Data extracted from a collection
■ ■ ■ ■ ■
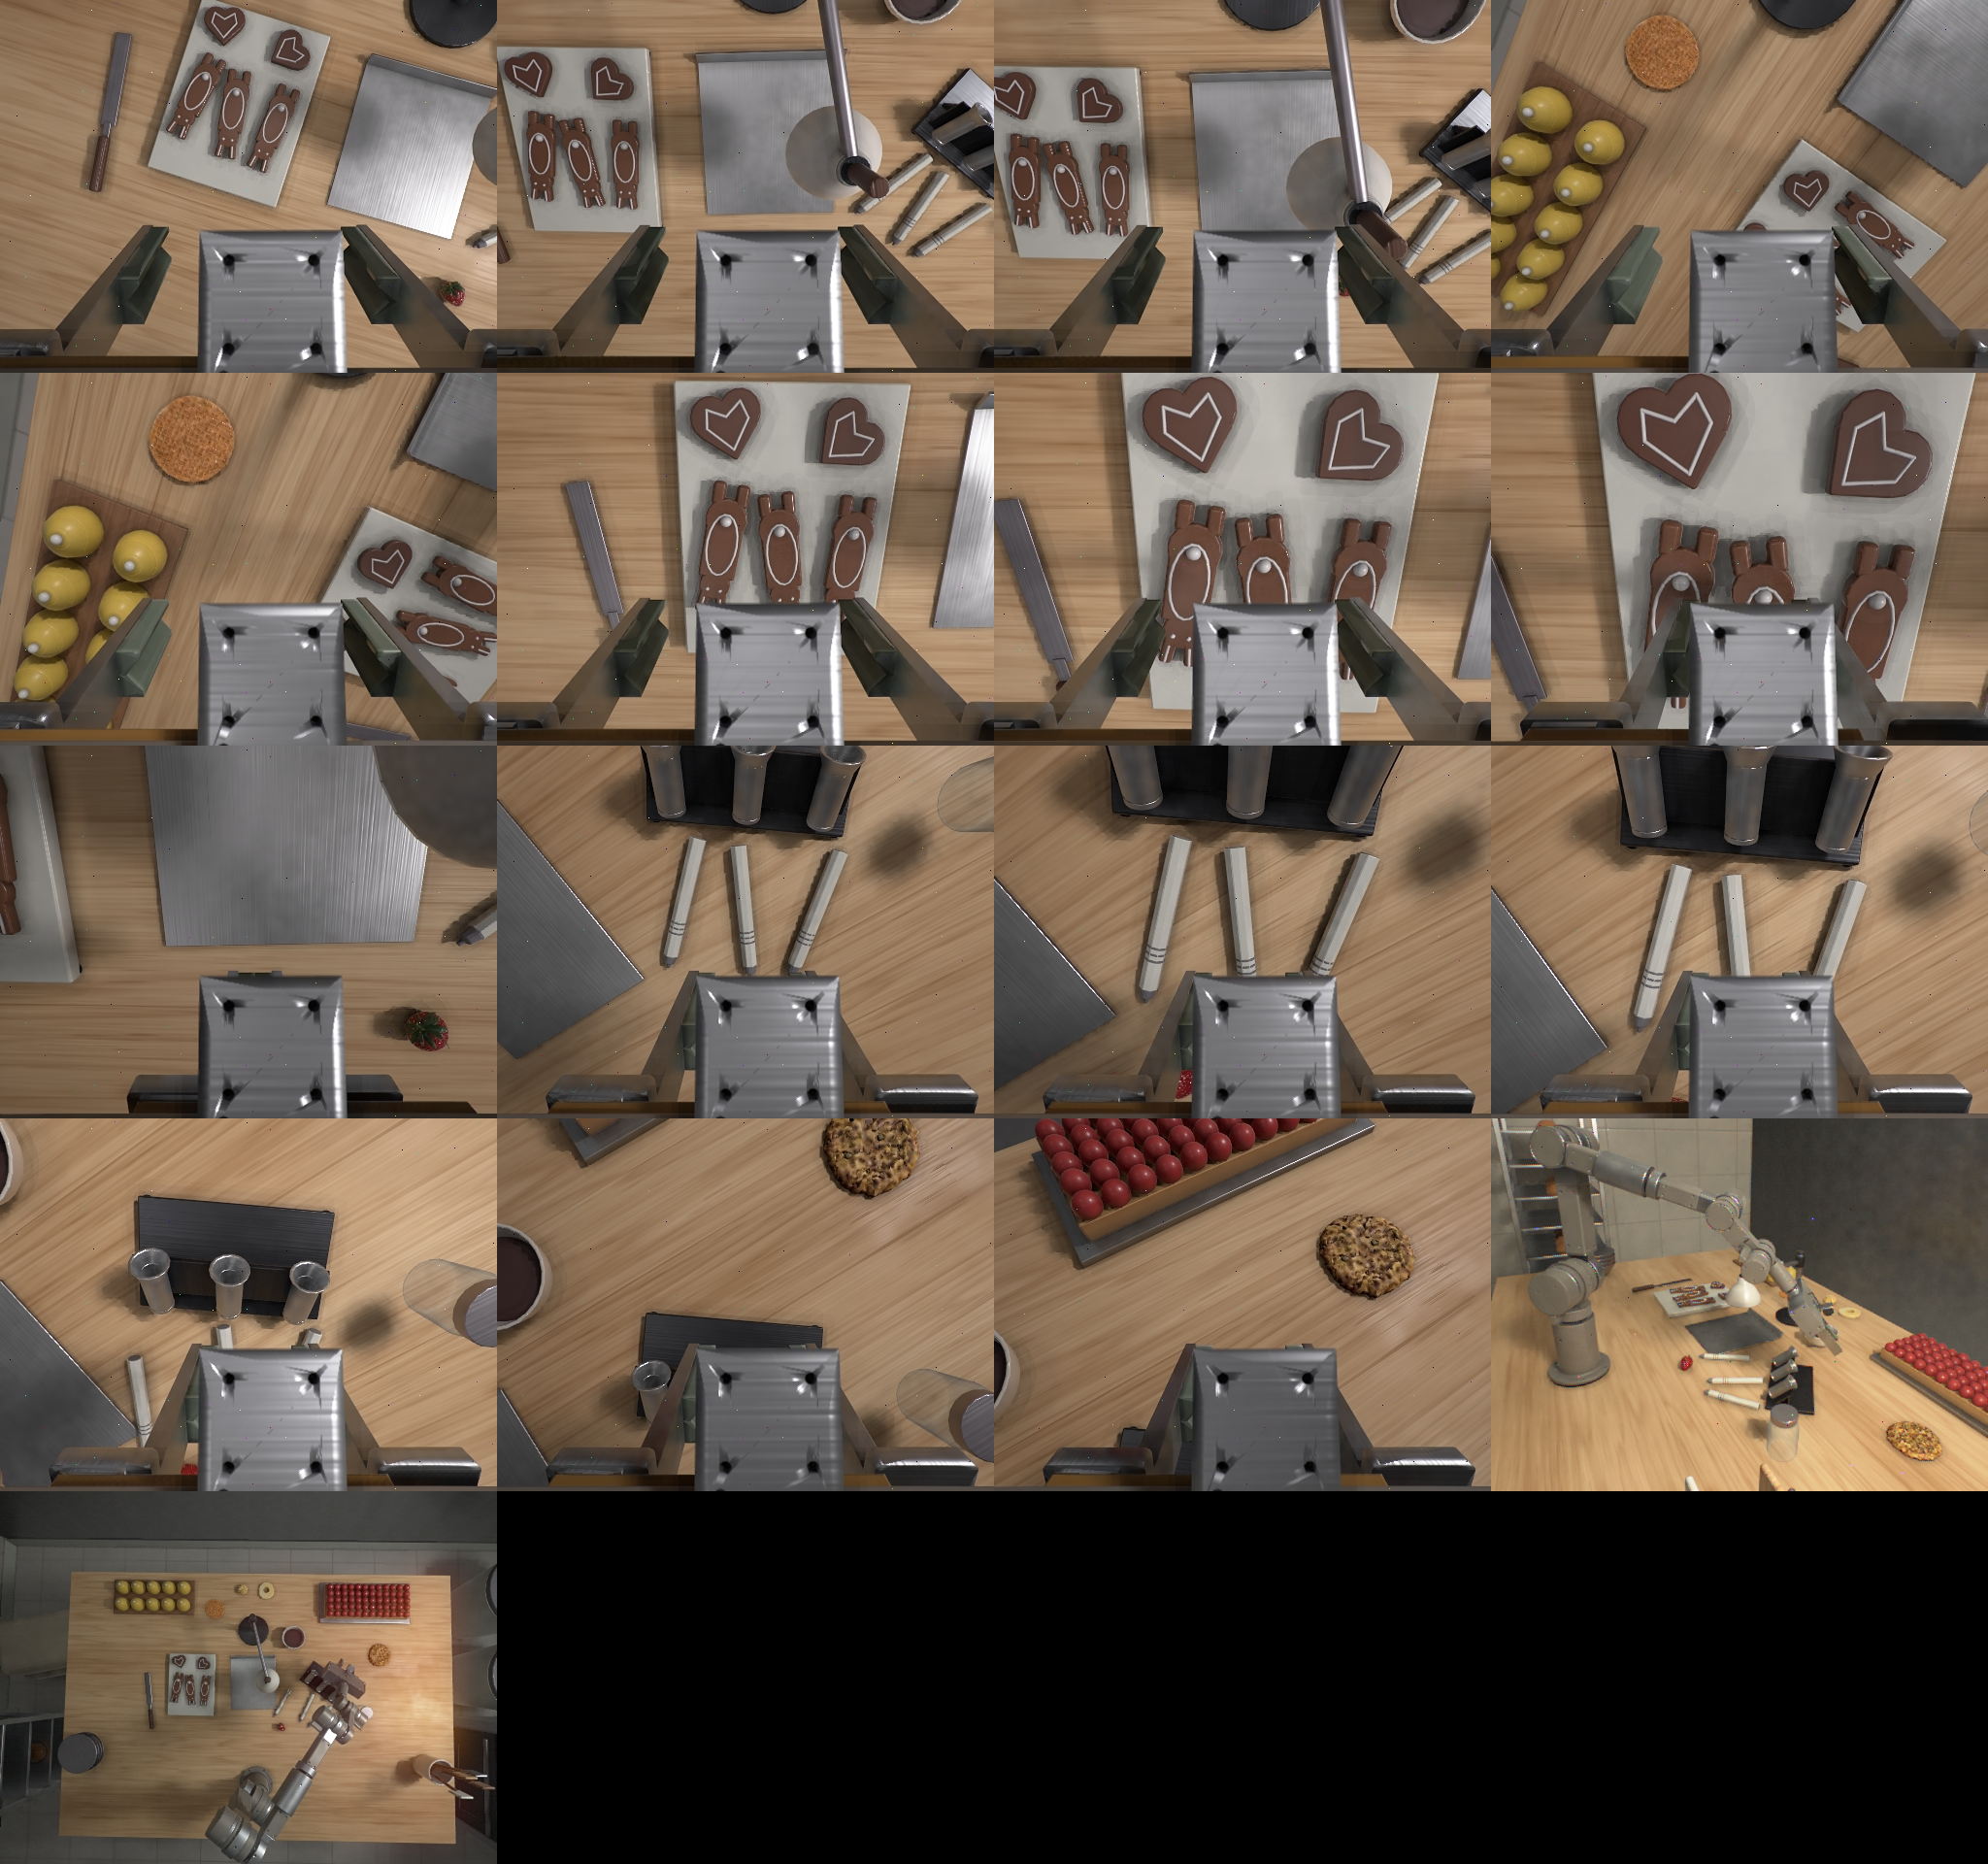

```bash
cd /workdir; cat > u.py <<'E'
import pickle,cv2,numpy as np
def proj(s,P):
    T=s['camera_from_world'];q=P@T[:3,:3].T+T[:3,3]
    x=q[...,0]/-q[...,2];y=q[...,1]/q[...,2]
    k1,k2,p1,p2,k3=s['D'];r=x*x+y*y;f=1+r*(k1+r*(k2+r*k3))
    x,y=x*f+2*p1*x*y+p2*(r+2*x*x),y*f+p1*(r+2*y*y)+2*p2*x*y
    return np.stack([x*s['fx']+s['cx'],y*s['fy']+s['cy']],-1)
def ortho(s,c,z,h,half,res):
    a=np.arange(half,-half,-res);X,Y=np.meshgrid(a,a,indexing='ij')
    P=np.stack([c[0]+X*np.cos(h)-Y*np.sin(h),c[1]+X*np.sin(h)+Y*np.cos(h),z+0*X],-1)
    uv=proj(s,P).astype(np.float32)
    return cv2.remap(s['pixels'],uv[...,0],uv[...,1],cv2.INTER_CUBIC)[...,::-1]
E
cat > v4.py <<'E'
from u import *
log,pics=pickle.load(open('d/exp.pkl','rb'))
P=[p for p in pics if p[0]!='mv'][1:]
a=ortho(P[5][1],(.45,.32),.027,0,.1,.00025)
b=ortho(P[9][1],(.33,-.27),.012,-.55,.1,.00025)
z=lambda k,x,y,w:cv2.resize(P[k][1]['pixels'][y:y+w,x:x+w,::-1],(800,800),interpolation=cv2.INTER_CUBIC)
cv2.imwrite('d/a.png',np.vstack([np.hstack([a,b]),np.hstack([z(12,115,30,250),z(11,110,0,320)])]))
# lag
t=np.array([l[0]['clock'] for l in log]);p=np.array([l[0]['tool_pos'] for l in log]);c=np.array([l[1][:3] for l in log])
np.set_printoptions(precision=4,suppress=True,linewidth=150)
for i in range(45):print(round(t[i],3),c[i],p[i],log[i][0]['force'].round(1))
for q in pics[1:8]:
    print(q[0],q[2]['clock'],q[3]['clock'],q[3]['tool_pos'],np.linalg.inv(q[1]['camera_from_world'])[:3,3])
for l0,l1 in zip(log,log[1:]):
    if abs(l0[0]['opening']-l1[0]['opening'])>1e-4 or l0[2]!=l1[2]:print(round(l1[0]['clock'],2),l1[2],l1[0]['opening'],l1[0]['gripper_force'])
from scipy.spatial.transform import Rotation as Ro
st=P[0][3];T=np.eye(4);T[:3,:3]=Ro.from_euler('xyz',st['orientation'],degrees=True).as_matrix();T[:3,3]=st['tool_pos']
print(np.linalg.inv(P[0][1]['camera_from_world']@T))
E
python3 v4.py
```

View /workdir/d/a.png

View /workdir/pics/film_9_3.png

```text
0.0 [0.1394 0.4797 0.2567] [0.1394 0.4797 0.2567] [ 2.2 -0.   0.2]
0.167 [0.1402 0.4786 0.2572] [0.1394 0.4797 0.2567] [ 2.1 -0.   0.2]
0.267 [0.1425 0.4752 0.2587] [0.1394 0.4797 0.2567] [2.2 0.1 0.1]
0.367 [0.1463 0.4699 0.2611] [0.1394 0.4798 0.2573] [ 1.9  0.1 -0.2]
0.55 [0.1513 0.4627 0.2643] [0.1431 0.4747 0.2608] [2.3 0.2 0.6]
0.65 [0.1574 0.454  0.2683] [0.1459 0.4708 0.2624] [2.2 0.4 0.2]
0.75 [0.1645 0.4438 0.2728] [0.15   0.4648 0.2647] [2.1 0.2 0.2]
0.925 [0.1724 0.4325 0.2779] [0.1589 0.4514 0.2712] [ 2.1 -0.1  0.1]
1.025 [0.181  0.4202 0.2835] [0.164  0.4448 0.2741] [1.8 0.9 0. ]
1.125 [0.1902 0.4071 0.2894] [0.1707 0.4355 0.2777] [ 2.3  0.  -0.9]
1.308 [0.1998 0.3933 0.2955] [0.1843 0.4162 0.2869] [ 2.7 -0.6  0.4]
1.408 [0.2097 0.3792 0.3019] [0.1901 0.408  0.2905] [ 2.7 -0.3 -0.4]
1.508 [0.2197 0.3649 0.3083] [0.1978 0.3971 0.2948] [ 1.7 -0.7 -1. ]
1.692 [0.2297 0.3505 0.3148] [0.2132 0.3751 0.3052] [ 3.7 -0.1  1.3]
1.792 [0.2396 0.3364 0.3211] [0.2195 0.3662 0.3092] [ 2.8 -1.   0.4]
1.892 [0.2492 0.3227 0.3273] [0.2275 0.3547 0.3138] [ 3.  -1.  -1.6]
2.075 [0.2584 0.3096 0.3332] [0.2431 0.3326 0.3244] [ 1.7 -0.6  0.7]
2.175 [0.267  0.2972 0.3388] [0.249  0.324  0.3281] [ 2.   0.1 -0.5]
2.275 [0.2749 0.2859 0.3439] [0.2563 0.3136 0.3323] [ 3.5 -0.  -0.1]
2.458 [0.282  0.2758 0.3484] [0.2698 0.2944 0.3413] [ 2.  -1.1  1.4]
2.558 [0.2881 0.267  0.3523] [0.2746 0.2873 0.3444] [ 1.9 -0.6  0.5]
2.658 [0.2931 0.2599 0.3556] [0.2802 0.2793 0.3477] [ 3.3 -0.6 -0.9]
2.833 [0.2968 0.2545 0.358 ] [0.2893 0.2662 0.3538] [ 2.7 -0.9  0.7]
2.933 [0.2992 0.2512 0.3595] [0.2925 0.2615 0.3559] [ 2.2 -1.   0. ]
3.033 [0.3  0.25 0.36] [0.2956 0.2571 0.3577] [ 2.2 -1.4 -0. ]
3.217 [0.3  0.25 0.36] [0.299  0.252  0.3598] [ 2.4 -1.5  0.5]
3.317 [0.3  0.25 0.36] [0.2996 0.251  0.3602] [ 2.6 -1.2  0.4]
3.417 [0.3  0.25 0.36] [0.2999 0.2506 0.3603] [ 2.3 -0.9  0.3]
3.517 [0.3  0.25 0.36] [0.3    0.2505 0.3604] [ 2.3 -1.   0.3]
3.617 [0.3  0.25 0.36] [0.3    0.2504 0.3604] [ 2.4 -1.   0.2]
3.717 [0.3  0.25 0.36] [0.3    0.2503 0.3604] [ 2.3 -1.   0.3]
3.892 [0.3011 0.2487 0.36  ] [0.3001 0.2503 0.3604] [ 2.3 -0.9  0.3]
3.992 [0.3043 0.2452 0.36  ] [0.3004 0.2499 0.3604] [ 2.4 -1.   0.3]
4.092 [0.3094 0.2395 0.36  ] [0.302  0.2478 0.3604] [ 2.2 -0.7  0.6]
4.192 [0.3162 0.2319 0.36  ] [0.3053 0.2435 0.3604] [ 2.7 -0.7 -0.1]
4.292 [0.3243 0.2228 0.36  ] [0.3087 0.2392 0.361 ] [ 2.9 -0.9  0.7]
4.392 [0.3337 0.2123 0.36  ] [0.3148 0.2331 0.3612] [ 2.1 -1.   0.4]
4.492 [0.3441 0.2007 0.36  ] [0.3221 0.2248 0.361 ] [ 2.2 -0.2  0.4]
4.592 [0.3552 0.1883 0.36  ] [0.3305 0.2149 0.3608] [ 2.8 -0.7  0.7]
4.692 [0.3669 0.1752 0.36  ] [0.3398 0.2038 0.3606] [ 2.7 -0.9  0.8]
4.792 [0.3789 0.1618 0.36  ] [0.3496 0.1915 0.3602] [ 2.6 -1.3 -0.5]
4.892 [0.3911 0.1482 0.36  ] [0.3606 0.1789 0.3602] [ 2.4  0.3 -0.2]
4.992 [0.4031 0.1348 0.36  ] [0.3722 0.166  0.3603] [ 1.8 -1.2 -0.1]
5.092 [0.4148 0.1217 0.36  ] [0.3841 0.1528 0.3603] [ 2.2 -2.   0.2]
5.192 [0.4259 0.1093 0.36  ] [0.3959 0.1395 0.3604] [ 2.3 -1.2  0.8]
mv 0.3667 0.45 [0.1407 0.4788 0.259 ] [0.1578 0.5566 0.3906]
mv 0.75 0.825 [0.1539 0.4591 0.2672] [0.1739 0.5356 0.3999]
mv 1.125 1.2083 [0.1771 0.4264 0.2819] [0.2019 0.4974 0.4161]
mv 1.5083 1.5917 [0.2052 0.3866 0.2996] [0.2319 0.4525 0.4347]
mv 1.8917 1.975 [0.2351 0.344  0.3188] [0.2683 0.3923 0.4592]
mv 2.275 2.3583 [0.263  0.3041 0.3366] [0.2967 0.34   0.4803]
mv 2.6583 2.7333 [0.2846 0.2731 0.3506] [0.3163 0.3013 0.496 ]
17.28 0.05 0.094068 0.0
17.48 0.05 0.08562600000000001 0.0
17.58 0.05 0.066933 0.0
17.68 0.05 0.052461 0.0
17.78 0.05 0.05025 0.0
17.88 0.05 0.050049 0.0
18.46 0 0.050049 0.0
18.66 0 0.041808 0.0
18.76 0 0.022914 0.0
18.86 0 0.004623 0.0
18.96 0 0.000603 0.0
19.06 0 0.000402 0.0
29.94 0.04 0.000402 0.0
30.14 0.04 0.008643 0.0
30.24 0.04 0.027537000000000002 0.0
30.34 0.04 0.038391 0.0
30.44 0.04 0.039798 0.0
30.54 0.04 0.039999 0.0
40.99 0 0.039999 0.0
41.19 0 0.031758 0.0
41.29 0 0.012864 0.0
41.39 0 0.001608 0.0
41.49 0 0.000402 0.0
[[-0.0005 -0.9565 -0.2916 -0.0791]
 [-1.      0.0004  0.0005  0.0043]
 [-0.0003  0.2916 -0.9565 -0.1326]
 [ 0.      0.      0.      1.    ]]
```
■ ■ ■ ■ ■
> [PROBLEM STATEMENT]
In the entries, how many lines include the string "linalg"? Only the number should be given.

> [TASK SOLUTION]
2